Il y a presque une suggestion de symétrie chez Wolfowitz : il a fallu 30 ans à Saddam pour faire le mal qu’il a fait, il faudra bien 30 ans pour réparer. Cela signifie que les néo-conservateurs pensent à long, très long terme. C’est effectivement l’explication centrale de leur comportement, telle qu’elle est proposée aujourd’hui, qui permet de faire des ennuis en Irak non pas un signe de leur vue erronée mais une preuve évidente de leur don de double vue, pour le moins, et de toutes les façons une confirmation éclatante de la justesse de leur vue. Il fallait y penser. Certains intellectuels-satellites s’occupent de nous y faire penser.
Dans une chronique du 14 septembre sur atimes.com, l’universitaire américain Richard Daniel Ewing nous explique « What the neo-cons can't tell Americans ».

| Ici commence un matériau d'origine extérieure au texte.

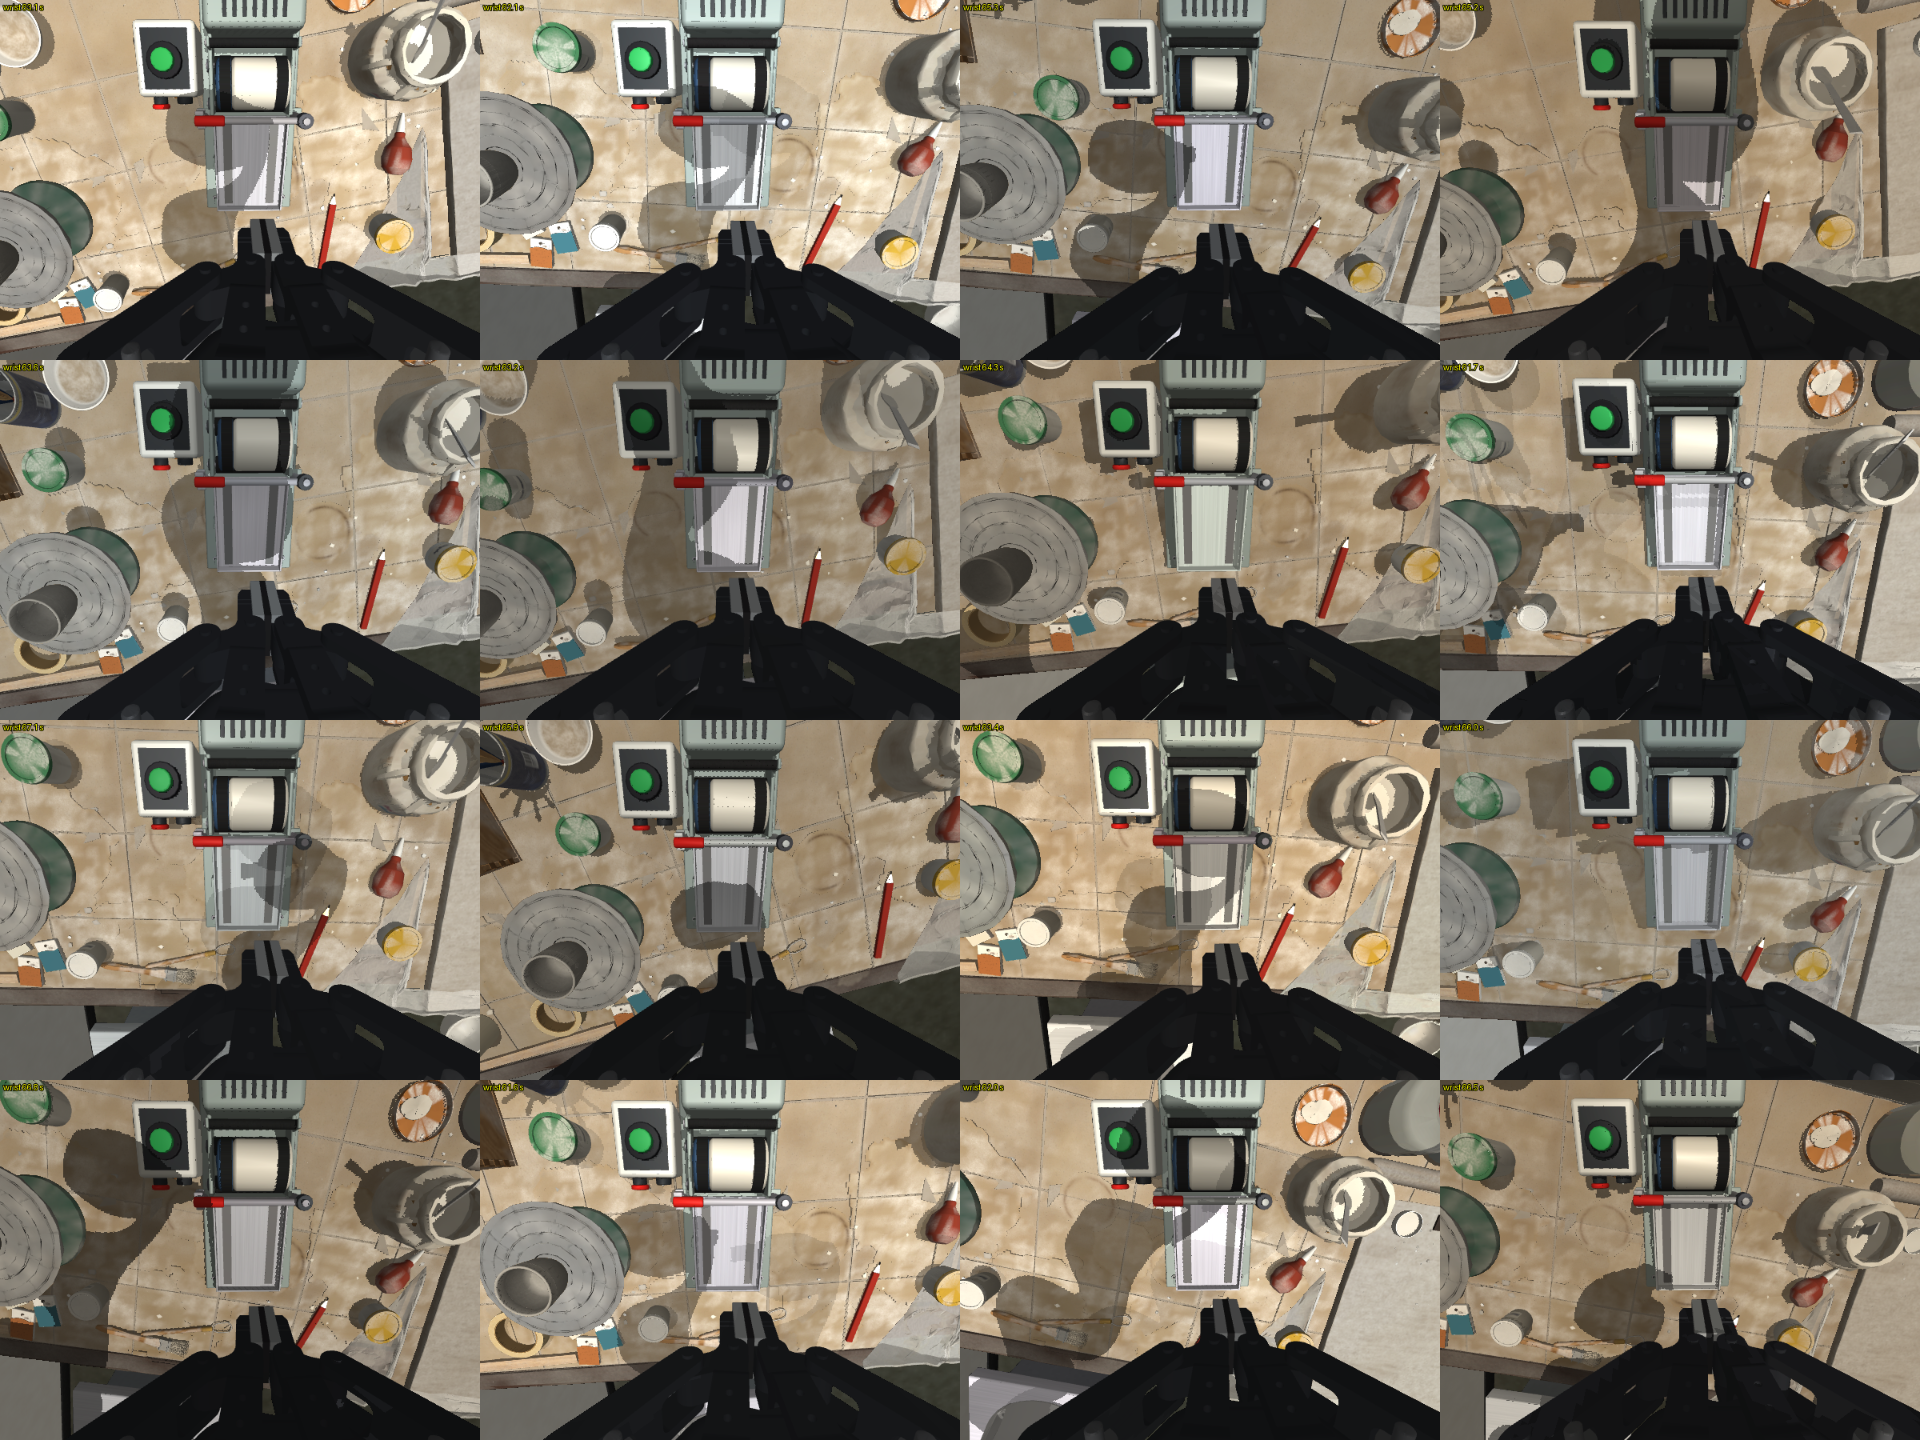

« Bush's foreign-policy team is a bold group. They do not see history in terms of news cycles or election intervals. These grand strategists view the world in century-long sweeps. Deputy Secretary of Defense Paul Wolfowitz, often identified as the chief neo-conservative architect, is a gifted intellectual. He fully appreciates the Iraq campaign's complexities and the historic parallels to Vietnam. Still, Wolfowitz and Bush's other advisers perceive the world in a light that ordinary Americans do not.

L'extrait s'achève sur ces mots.